Daniel, thereafter, as the violence spiraled, fled the country to Benin Republic before being resettled in Norway – where The Committee to Protect Journalists and Amnesty International helped her through the resettlement process.
The Miss World contest was eventually moved from Abuja to London.
On November, 27, the Zamfara state government through the deputy governor, Mamuda Aliyu Shinkaf, declared a fatwa on Daniel, saying: “Like Salman Rushdie, the blood of Isioma Daniel can be shed. It is abiding on all Muslims wherever they are to consider the killing of the writer as a religious duty.”
Despite this statement by Shinkafi, he went on to become the Governor of Zamfara state.
While the Nigerian government downplayed the fatwa issued on Daniel and the riot, the then President, Obasanjo, blamed it all on “irresponsible journalism.”
“What happened in Nigeria obviously could have happened at any time that such sensitive and irresponsible remarks are made, at a time like this -particularly at a time like this, in Nigeria,” Obasanjo had said.
While Samuel Rushdie (a British-Indian novelist whose 1988 book, The Satanic Verses, provoked protests around the world for ‘satirizing’ the Prophet) went on to earn him a British knighthood and a Booker award, Daniel’s career in her home country came to a unexpected end.
Daniel currently lives in an European country where she continues to work as a journalist for a local newspaper. Little is known about her now as she avoids the limelight and is believed to have assumed a new name.
In a 2003 article for the Guardian UK, Daniel while recounting her ordeal, wrote that: “On Thursday I nearly went to the office. The suburb had another indefinite power cut and I didn’t know what was happening. My phone rang. The voice said that riots had broken out in Kaduna and Muslims were killing Christians. People were trying to find me and I shouldn’t leave the house.”
“That night on national television the Sultan of Sokoto appealed for calm and peace.
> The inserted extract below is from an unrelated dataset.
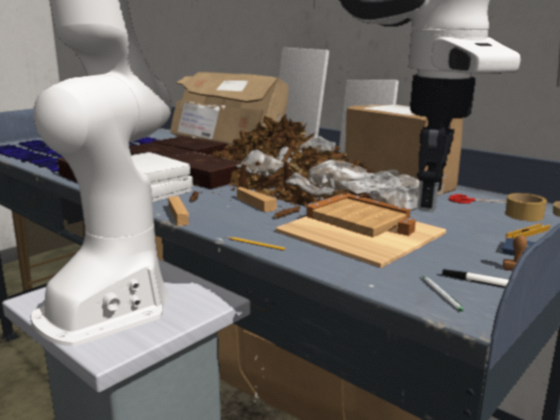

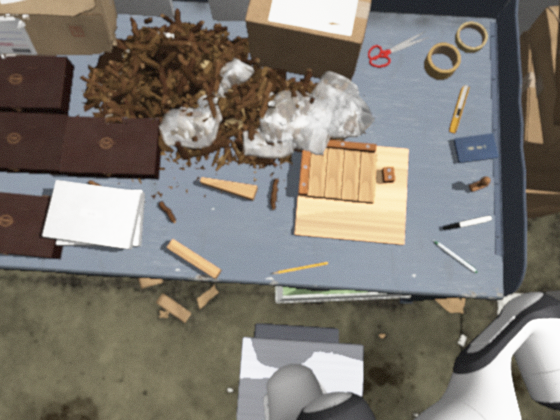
On the flip side, the minister for Abuja, Nigeria’s glossy capital, broke down in front of the camera, weeping that I had blasphemed the prophet.”
“Then on Friday, riots began in Abuja. We bought every newspaper. I listened to a radio announcement claiming that all those involved with the article would be brought to book. I turned off the radio. The need for normality was what I clung to. I chatted to my brother and sister as if nothing had happened. Yet I packed my bags because my father was convinced I couldn’t remain in Lagos. I got a call saying that state security wanted to see me. It wasn’t serious, just a routine check and I wouldn’t be arrested.”
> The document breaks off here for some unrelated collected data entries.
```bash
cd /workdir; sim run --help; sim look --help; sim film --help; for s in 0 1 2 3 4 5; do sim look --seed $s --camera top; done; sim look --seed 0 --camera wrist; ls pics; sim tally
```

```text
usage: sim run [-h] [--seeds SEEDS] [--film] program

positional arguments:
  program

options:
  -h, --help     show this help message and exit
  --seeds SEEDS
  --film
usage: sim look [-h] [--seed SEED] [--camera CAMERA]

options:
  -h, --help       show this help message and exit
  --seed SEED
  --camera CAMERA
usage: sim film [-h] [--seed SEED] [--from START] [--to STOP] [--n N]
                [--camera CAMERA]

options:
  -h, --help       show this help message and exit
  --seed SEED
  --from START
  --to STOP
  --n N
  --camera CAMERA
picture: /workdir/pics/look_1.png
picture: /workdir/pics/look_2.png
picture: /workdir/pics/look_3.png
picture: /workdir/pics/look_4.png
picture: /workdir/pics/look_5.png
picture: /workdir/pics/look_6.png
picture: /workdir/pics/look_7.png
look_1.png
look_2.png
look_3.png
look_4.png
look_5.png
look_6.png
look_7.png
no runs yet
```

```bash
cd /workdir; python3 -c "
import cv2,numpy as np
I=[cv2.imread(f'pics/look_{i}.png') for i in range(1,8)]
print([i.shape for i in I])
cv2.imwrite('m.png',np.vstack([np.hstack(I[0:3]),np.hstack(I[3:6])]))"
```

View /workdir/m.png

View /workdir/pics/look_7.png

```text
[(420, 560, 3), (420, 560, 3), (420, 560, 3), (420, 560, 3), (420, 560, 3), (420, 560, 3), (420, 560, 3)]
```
Many argue that the riots were fueled by politicians, who capitalized on the unfortunate statement to score cheap political points and hopefully sway voters using religious and ethnic sentiments.
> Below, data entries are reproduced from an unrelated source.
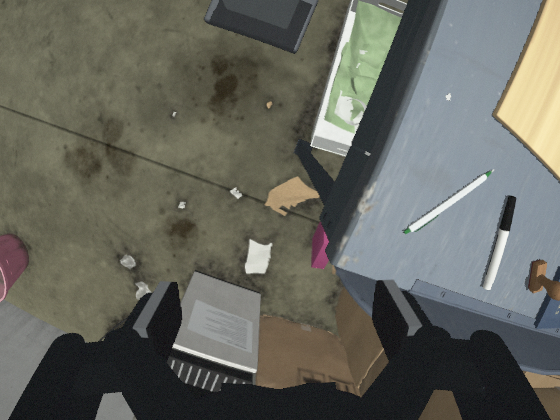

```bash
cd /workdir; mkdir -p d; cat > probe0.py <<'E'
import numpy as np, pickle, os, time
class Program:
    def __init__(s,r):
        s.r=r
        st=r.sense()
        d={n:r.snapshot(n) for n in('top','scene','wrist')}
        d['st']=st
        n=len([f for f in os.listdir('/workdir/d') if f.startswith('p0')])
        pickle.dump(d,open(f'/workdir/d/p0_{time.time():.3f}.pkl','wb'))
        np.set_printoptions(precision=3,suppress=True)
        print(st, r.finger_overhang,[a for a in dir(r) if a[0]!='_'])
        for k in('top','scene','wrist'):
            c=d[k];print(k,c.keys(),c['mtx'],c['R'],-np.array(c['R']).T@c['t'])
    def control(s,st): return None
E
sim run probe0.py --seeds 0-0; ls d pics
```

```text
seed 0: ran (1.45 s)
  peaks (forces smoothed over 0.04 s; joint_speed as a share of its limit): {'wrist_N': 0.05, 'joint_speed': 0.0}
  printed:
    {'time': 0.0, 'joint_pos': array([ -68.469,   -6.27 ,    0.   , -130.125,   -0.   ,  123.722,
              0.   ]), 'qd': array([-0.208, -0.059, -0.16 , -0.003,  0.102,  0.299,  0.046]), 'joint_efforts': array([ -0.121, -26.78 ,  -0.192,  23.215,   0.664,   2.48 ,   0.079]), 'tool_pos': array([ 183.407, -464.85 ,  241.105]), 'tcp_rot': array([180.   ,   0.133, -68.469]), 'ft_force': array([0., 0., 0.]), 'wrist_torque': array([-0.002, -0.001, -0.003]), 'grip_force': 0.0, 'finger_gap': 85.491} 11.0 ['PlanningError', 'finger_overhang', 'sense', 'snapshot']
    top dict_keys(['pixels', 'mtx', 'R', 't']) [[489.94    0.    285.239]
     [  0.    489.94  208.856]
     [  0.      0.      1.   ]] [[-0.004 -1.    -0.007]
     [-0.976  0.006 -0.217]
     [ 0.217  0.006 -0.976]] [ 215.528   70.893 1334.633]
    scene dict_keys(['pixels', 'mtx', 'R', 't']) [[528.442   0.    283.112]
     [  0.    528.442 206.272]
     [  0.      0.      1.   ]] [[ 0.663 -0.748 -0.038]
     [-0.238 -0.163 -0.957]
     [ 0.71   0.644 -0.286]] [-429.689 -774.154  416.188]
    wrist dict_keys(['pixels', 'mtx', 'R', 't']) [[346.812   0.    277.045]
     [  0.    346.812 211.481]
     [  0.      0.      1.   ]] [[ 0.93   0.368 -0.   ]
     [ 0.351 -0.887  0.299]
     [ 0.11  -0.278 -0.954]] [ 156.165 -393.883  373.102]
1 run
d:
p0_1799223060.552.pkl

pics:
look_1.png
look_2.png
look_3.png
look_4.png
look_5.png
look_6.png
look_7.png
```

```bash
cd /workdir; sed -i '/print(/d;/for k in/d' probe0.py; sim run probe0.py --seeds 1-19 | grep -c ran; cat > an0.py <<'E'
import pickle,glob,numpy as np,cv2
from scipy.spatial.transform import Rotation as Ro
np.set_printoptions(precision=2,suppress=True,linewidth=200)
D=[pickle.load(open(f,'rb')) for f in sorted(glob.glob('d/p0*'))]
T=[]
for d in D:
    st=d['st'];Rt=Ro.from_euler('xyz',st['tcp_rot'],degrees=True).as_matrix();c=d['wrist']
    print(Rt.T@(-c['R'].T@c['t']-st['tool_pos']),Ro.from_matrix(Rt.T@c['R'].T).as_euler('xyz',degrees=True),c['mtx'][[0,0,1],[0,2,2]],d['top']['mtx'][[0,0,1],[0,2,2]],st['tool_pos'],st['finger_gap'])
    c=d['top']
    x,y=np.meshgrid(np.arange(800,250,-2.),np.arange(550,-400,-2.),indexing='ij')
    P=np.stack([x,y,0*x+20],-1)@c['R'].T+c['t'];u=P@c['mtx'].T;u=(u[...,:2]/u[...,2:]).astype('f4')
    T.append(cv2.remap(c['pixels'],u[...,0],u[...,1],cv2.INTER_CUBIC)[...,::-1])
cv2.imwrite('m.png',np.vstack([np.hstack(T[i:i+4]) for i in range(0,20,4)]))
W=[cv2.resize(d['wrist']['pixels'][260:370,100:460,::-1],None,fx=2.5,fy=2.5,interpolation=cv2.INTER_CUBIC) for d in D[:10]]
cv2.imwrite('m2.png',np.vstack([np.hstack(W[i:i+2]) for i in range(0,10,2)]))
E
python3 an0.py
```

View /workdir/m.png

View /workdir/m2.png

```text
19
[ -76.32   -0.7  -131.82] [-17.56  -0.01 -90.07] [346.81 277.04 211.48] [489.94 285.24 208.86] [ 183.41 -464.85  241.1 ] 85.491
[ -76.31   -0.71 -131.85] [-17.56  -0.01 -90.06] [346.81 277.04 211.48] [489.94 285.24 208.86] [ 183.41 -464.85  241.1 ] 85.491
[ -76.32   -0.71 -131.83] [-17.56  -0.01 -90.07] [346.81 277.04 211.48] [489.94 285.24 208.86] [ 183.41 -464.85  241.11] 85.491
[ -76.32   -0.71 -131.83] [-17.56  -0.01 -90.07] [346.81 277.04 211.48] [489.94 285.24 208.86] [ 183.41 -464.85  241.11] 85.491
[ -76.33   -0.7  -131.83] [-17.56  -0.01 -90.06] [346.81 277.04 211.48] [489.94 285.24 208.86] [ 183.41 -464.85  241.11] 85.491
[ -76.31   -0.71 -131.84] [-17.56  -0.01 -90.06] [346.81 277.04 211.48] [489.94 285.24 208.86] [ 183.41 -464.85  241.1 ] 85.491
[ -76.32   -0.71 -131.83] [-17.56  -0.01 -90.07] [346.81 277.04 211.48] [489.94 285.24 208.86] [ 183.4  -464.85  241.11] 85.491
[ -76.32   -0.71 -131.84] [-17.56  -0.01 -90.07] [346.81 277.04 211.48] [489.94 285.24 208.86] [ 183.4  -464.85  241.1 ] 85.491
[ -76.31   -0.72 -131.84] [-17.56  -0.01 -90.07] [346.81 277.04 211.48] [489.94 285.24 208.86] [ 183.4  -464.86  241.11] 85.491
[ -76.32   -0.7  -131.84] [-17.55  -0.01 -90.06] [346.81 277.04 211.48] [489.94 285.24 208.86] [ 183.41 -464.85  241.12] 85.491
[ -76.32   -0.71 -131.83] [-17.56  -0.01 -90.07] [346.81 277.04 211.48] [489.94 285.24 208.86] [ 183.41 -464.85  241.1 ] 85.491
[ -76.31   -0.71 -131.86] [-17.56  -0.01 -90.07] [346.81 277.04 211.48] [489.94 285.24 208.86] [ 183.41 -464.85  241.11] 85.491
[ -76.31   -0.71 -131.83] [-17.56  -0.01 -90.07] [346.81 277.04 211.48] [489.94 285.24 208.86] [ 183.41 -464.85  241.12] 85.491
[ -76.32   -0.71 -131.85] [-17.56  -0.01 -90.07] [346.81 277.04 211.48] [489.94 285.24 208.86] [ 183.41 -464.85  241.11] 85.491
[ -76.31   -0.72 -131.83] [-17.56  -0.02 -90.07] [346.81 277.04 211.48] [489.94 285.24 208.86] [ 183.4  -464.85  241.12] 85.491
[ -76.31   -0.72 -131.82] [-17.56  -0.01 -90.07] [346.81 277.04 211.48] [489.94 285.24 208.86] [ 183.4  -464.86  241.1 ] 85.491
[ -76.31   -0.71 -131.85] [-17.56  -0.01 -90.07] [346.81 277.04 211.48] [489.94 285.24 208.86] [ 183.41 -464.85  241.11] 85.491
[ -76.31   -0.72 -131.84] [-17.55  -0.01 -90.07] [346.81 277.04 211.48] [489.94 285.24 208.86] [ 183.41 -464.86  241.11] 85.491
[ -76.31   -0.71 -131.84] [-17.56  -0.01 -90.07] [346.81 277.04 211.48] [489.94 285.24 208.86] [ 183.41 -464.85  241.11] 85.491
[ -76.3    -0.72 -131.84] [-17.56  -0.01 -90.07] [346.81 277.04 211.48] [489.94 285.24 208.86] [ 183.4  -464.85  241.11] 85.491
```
Nigeria is largely divided along ethno-religious lines, hence it isn’t surprising for politicians to take advantage of the situation, especially because 2003 was an election year.
There were reports of people shouting political slogans as well as carrying election posters during the riots and protests.
Because the Nigerian system is often perverse to academic inquiry and record keeping, those who engineered the 2002 riots may never be ascertained, however, religious fanaticism and over zealousness have been blamed for the crisis.
But considering the time lapse between the outbreak of the violence and the publication of the newspaper article by ThisDay, it is far more sensible to assume that the embers of religious flame (ever heated in Nigeria) was fanned by politicians who seized upon the opportunity to further their political ambitions – at the expense of human life, while hiding under the umbrella of Isioma Daniel’s lighthearted but questioning article.